O Brasil foi o primeiro país a promulgar um marco legal (ECA em 1990) em sintonia com o paradigma dos direitos humanos reconhecidos na Convenção das Nações Unidas sobre os Direitos da Criança (1989) - o Estatuto da Criança e do Adolescente, que acaba de completar 21 anos. Desde 2000, o País, em consonância com diretrizes internacionais, adotou um Plano Nacional com diretrizes para o enfrentamento da violência sexual contra crianças e adolescentes, que hoje é um documento referencial para a estruturação de políticas de enfrentamento em todo o País.
O Brasil sediou o III Congresso Mundial de Enfrentamento da Exploração sexual de Crianças e Adolescentes, em 2008, no Rio de Janeiro, o maior evento já realizado no mundo sobre o tema, com a participação de 170 países e mais de 3.500 participantes, incluindo aproximadamente 300 adolescentes dos 5 continentes. A Declaração do Rio reuniu as principais recomendações e compromissos, visando o enfrentamento de novos desafios, a exemplo da pornografia infanto-juvenil na Internet e do tráfico de pessoas no contexto da globalização.
O Comitê Nacional de Enfrentamento à Violência Sexual contra Crianças e Adolescentes foi constituído por ocasião da aprovação do Plano Nacional, como instância plural, interinstitucional, formada por organizações da sociedade civil e do Estado articuladas para estimular a implementação das ações previstas no Plano Nacional de Enfrentamento da Violência Sexual contra Crianças e Adolescentes.

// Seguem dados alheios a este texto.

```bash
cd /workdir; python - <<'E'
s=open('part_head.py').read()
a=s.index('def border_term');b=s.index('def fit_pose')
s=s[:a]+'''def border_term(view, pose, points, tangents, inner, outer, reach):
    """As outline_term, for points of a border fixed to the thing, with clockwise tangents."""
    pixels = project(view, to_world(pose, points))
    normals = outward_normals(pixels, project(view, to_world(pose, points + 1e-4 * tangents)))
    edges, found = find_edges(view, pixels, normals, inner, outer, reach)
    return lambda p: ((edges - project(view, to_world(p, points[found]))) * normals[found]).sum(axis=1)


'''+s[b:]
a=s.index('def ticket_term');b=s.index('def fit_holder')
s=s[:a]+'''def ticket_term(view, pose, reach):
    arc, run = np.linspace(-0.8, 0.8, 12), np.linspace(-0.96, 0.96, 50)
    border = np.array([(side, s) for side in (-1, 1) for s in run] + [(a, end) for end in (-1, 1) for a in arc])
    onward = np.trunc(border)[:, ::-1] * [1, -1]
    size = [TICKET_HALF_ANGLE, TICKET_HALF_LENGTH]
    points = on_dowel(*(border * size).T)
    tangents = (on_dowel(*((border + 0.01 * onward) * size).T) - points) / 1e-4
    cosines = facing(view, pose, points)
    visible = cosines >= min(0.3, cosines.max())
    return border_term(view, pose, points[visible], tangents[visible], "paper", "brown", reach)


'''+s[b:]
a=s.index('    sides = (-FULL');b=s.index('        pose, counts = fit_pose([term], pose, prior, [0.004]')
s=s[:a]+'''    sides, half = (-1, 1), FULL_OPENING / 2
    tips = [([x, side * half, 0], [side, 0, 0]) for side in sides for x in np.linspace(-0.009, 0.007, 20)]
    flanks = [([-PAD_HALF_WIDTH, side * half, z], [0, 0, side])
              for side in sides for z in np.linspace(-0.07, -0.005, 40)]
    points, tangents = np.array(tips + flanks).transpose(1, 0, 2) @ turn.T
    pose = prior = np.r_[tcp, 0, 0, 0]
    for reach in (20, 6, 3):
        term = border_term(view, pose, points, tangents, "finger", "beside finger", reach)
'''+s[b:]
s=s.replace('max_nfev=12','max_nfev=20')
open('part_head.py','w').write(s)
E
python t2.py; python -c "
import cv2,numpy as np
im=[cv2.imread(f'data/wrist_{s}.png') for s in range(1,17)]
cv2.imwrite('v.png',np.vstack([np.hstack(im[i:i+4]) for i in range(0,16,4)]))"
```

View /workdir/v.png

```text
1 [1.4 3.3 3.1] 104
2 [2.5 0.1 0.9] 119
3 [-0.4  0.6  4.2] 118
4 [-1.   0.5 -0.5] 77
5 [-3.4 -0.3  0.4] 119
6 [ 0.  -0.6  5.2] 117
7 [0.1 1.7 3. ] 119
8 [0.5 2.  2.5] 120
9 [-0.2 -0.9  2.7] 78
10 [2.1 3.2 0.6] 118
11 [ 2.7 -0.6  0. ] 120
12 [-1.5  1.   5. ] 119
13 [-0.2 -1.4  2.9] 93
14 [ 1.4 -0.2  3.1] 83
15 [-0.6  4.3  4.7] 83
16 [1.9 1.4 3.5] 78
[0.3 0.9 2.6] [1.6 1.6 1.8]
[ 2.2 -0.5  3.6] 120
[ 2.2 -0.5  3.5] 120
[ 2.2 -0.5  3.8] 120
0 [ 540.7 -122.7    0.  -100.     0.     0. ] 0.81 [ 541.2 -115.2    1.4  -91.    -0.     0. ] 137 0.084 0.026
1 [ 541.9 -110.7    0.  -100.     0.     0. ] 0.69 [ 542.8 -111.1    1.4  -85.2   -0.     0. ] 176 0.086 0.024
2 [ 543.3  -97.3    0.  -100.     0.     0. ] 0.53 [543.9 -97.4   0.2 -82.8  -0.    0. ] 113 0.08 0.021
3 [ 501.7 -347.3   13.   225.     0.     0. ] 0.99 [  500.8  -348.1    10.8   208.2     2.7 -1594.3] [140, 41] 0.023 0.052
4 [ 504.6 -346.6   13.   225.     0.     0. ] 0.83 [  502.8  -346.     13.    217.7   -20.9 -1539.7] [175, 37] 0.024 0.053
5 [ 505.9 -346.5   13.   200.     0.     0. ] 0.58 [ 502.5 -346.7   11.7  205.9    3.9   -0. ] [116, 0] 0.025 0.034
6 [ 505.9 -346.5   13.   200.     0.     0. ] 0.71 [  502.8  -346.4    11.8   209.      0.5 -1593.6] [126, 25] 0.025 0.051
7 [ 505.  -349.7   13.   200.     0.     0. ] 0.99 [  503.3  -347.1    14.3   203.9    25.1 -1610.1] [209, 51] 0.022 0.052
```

Desde sua instituição, o Comitê Nacional tem cumprido o papel de animar, monitorar e coordenar ações de mobilização e reivindicação para a implementação do referido Plano e pelo enfrentamento da violência sexual de crianças e adolescentes.
Entendemos que há um processo de reprimarização da economia brasileira. Os indicadores econômicos revelam que os setores de mineração, agropecuária e produção de energia tem alavancado o atual padrão de crescimento econômico nacional. Estes setores tem, por sua natureza, forte impacto sócio-ambiental por meio de uso intensivo de recursos naturais e construção de grandes obras de infra-estrutura (hidroelétricas, usinas de mineração, termelétricas, siderúrgicas, complexos portuários...), determinando o deslocamento de comunidades tradicionais, desestruturação de modos de produção locais, alteração radical dos biomas que garantem a sobrevivência populacional, sobrecarga nas já precárias estruturas de serviços básicos locais e novas dinâmicas de concentração de riqueza. A população local e migrante passam a viver novas situações de risco, recaindo sobre estas os maiores danos das intervenções.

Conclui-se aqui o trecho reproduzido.